TTF, War, and Gaps…
Since the Iran War started, we have seen Energy markets (all markets, to be fair!) responding on a minute-by-minute basis to headlines and news from the Middle East and quite often this news (most often Truth social posts by Trump) has come overnight or over the weekend.
Monday mornings have often started with gaps appearing in Oil, Gas and Power markets.
“A price gap is created when a market opens above the previous sessions’ high or below the previous session’s low.“
What’s been interesting in TTF, in particular, is that in the main these have been responded to with opposite trade.

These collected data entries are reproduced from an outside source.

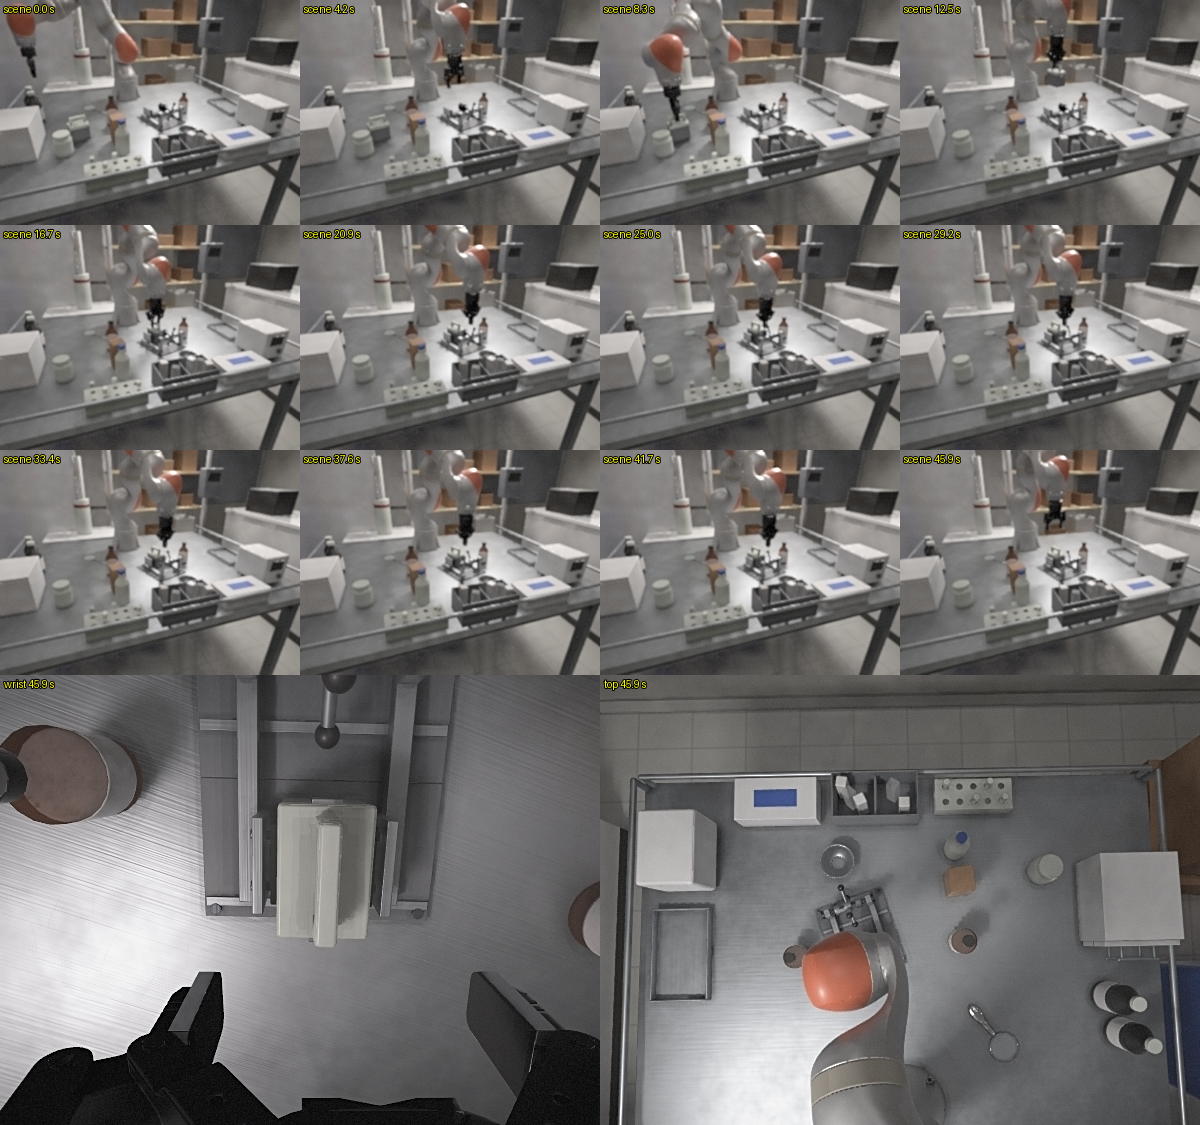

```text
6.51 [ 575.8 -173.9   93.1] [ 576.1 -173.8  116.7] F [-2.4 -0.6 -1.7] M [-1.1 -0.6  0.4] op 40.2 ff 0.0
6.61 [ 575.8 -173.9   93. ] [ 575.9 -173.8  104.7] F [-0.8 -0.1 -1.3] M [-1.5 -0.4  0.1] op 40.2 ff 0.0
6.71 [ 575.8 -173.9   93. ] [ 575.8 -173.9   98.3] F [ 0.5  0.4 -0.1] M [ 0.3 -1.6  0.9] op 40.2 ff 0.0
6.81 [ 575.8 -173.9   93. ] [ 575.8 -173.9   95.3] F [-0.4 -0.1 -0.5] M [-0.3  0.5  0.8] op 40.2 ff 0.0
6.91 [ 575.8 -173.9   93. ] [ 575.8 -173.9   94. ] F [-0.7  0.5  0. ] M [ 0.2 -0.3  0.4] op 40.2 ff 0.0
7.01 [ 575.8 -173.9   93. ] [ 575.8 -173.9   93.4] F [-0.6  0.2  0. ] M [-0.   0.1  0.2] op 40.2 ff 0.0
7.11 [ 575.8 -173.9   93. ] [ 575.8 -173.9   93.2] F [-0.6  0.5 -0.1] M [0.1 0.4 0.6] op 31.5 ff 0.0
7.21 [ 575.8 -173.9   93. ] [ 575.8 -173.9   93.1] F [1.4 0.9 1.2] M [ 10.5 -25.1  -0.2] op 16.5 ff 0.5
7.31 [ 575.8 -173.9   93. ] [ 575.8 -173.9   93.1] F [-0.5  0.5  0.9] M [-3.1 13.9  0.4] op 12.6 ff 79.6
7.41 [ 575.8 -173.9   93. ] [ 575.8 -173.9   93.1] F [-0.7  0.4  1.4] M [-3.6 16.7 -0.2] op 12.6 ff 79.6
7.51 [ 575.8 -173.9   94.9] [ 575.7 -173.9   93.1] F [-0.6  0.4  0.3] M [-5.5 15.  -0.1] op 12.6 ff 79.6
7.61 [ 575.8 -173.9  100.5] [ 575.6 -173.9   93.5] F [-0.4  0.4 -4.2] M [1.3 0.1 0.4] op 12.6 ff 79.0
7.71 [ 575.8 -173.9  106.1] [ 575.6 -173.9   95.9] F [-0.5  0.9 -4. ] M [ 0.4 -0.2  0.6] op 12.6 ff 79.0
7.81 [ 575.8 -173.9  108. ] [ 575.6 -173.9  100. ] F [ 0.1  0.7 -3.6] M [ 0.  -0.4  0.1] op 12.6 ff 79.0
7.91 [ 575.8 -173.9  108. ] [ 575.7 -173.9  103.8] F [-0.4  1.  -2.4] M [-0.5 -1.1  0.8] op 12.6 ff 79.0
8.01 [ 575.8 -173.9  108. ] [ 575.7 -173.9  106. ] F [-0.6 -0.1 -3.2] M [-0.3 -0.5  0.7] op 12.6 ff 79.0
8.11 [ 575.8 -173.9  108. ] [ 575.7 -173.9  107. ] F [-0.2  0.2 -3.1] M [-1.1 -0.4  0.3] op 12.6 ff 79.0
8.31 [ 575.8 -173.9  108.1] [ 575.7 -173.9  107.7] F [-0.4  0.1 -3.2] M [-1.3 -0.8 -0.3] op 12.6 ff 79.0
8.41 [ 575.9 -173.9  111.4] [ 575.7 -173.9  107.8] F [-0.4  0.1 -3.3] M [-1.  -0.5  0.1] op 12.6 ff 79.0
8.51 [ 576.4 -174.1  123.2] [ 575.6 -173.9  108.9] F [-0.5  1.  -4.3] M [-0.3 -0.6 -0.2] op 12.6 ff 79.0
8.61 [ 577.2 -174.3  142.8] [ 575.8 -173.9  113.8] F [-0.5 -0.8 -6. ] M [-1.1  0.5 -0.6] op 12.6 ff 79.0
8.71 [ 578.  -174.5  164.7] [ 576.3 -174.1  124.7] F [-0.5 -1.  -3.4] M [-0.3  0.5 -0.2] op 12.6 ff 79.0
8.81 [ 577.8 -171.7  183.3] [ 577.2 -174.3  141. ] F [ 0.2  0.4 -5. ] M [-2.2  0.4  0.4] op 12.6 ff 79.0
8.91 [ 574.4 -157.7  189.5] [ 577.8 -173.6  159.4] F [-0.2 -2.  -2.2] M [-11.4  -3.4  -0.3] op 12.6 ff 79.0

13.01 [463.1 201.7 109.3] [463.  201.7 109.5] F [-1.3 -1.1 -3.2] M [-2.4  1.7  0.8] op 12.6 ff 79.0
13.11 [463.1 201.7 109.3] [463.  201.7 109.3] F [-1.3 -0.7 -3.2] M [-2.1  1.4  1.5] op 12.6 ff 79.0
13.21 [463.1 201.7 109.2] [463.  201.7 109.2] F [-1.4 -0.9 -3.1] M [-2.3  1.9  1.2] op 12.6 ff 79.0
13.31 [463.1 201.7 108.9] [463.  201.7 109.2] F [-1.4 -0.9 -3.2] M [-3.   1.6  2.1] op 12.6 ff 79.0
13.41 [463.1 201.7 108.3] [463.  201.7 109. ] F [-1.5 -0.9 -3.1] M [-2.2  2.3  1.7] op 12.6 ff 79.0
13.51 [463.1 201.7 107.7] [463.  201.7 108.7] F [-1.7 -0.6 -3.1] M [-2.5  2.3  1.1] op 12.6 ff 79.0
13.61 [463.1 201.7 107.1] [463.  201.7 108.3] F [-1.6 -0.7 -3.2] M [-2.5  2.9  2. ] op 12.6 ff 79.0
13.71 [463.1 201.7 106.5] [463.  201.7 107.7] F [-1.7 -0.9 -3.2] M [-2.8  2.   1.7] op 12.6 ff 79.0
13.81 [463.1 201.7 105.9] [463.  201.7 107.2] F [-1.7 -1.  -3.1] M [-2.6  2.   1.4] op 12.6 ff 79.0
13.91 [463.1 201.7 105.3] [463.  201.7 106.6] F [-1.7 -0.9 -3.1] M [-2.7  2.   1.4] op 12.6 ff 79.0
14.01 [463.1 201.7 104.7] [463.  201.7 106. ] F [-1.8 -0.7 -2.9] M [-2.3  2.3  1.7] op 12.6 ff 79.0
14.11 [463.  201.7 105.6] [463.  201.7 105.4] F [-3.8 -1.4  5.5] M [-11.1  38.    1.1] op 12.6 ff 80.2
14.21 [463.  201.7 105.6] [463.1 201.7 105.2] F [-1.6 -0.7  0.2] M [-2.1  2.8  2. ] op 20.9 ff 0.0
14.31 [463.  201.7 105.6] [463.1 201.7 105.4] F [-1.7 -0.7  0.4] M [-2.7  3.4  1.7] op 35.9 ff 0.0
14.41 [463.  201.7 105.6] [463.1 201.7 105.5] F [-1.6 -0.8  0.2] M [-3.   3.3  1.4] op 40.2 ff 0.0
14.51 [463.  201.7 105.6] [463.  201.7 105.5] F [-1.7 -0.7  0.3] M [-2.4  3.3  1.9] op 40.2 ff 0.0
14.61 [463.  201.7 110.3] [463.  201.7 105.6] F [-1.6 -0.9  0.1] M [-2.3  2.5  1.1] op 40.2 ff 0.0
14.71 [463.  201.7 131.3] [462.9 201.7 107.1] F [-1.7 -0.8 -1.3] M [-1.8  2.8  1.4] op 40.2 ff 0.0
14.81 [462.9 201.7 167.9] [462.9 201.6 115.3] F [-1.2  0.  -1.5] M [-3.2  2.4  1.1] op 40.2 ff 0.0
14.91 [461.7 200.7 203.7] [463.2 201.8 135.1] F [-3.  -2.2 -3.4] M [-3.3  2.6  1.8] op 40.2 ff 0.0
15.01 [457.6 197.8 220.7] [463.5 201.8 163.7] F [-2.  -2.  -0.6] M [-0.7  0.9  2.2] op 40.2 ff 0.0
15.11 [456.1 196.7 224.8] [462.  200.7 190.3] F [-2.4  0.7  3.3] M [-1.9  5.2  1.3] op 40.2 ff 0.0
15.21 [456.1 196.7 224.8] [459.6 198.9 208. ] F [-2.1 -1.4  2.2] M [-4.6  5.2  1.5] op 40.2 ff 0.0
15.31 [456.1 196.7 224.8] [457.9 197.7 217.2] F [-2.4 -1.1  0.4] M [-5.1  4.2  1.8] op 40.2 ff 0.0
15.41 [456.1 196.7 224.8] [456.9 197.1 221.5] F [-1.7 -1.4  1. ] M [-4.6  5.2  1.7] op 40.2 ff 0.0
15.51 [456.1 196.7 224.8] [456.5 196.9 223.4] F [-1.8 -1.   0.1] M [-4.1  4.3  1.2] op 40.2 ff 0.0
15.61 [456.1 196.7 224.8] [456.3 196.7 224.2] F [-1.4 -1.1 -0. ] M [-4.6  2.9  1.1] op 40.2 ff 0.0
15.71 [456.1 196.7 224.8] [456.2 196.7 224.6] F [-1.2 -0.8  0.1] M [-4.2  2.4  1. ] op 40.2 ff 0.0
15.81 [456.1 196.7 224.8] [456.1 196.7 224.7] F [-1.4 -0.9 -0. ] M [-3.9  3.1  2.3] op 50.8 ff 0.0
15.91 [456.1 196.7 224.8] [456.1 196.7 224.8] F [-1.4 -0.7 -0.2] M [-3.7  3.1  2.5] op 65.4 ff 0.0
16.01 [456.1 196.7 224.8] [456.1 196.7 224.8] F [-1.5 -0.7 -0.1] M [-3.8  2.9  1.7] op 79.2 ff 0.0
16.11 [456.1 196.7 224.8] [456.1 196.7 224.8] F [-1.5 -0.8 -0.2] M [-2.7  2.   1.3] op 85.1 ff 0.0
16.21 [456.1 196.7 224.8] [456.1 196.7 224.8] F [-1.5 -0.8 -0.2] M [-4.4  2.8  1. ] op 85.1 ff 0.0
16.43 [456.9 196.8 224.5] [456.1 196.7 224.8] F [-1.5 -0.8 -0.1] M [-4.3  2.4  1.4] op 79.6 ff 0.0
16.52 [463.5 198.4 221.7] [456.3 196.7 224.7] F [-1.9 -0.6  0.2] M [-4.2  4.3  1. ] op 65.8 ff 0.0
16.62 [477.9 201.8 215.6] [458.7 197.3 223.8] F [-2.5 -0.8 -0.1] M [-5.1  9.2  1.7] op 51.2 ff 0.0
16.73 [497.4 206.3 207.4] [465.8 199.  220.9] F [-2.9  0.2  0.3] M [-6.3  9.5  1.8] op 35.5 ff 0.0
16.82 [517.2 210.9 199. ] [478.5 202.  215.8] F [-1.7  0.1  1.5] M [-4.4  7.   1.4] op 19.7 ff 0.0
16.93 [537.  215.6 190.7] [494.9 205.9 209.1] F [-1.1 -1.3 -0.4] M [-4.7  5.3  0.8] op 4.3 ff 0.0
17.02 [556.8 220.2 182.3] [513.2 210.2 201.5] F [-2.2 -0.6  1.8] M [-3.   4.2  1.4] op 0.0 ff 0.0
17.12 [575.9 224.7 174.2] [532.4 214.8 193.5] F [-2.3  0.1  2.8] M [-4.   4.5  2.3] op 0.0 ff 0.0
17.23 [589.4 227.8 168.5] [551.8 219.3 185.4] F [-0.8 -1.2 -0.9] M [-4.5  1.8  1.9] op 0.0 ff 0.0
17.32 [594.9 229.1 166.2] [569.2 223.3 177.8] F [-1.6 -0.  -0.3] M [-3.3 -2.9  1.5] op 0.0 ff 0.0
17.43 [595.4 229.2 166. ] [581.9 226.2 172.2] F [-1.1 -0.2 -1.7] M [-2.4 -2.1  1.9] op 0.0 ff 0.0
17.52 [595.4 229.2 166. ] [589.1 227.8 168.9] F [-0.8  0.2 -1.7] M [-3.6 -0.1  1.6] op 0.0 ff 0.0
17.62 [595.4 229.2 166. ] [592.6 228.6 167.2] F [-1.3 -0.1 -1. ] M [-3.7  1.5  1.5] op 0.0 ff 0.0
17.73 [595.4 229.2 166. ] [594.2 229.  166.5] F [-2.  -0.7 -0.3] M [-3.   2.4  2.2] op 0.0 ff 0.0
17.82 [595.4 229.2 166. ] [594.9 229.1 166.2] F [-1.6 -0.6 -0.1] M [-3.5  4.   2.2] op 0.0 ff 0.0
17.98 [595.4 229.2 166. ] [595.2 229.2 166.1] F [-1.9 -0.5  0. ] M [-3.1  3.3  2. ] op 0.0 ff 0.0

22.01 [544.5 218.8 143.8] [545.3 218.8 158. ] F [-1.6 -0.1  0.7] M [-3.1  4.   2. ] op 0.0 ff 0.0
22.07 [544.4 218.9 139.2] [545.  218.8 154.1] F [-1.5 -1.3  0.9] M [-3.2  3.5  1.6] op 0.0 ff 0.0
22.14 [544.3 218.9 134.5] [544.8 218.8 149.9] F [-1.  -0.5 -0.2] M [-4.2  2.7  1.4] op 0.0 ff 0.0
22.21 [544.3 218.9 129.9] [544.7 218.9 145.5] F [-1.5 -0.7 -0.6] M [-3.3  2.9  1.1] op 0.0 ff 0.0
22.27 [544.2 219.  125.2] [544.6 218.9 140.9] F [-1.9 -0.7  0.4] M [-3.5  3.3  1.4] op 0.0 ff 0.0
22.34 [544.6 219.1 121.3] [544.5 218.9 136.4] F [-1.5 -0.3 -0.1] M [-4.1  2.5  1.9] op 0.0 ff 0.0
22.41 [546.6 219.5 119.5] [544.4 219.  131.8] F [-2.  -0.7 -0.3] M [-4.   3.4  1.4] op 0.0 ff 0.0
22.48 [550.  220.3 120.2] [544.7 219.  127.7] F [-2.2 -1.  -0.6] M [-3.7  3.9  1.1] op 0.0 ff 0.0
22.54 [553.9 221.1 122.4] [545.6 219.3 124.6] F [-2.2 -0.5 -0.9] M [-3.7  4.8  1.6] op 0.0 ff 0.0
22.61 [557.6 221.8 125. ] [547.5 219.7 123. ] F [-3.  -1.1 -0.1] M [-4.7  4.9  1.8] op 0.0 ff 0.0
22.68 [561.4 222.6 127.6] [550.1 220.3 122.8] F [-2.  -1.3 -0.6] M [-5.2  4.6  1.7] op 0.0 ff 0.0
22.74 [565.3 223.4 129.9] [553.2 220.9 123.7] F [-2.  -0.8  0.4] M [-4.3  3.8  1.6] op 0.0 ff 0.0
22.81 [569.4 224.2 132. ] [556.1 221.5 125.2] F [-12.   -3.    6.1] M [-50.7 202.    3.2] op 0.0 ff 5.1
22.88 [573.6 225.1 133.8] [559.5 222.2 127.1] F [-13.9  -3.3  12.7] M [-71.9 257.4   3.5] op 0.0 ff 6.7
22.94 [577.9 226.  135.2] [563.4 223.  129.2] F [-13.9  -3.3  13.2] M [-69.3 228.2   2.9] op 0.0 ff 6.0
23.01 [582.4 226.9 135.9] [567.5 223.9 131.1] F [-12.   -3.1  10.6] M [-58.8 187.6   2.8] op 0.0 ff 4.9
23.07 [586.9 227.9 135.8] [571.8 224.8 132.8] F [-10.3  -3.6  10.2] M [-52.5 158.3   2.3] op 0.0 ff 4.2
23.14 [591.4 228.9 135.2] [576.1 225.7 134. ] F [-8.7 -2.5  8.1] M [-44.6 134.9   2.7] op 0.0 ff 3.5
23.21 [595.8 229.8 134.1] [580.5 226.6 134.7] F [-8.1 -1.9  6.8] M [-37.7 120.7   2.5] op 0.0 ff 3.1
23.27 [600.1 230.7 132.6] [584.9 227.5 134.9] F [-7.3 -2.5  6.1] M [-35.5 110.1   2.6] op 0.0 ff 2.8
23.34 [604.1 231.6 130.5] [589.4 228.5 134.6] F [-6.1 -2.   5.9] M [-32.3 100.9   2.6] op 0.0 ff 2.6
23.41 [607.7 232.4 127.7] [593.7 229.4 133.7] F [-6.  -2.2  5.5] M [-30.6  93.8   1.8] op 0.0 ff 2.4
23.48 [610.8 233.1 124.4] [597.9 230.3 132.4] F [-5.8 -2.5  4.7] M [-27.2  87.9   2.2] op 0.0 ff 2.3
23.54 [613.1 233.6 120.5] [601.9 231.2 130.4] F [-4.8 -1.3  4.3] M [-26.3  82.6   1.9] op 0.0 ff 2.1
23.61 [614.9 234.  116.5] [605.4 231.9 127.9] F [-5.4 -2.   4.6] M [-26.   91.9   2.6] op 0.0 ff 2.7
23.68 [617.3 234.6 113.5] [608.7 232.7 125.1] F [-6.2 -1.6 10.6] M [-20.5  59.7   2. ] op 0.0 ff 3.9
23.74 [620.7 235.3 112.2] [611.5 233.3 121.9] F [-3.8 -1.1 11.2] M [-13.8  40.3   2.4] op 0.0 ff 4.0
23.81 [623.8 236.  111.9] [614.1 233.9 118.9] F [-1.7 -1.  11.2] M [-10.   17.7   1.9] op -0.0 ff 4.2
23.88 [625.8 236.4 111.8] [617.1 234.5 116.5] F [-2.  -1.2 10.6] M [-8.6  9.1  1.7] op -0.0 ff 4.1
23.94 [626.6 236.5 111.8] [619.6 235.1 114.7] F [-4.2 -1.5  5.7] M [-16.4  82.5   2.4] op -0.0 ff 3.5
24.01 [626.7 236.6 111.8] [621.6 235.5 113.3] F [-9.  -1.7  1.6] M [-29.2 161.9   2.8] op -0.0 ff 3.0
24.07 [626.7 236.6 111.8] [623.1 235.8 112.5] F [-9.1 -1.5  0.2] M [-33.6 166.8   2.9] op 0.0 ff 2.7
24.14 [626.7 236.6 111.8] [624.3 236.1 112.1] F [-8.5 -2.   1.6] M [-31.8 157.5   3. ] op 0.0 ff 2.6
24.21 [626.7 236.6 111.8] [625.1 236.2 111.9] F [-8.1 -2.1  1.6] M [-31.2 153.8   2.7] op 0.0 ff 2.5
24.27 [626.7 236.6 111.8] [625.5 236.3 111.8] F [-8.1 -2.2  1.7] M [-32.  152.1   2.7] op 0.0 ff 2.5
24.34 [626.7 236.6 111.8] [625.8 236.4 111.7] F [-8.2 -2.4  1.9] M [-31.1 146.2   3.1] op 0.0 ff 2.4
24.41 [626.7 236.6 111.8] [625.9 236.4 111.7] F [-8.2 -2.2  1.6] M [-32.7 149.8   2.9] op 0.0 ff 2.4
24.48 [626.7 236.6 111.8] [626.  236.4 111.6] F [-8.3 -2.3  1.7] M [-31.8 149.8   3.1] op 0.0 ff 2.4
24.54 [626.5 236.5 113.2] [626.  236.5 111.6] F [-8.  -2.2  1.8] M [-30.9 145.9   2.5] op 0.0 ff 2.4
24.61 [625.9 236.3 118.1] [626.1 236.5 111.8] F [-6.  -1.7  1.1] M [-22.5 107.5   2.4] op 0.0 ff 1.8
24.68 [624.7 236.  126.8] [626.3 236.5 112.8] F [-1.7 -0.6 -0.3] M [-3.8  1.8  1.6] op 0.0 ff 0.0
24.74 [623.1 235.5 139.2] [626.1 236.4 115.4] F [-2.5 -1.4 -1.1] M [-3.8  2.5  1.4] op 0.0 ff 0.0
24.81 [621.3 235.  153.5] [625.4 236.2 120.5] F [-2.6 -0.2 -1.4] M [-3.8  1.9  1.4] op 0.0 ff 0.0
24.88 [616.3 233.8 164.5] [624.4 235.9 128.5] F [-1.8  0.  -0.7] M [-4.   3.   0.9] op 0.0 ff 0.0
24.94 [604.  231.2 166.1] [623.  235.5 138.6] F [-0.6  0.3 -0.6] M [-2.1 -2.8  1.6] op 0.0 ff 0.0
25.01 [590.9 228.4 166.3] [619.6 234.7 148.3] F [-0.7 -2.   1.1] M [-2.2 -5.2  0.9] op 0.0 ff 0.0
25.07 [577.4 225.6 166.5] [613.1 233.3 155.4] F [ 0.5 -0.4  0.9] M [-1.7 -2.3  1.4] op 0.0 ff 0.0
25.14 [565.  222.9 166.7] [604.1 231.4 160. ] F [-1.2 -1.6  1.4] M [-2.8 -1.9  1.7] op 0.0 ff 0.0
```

“The general ‘rule of thumb’ is that a gap up in an uptrend creates a support level and if it holds we can keep going higher, and vice versa for bear markets that gap down. This can work extremely well in firmly trending markets and has served Gas traders very well in recent years.“
But what we’ve been seeing is markets gapping higher, then selling off and filling those gaps within a day or so. In fact, the number of red candles on the TTF chart since this all started is frankly quite astounding (as was pointed out by a client I was on a call with the other day).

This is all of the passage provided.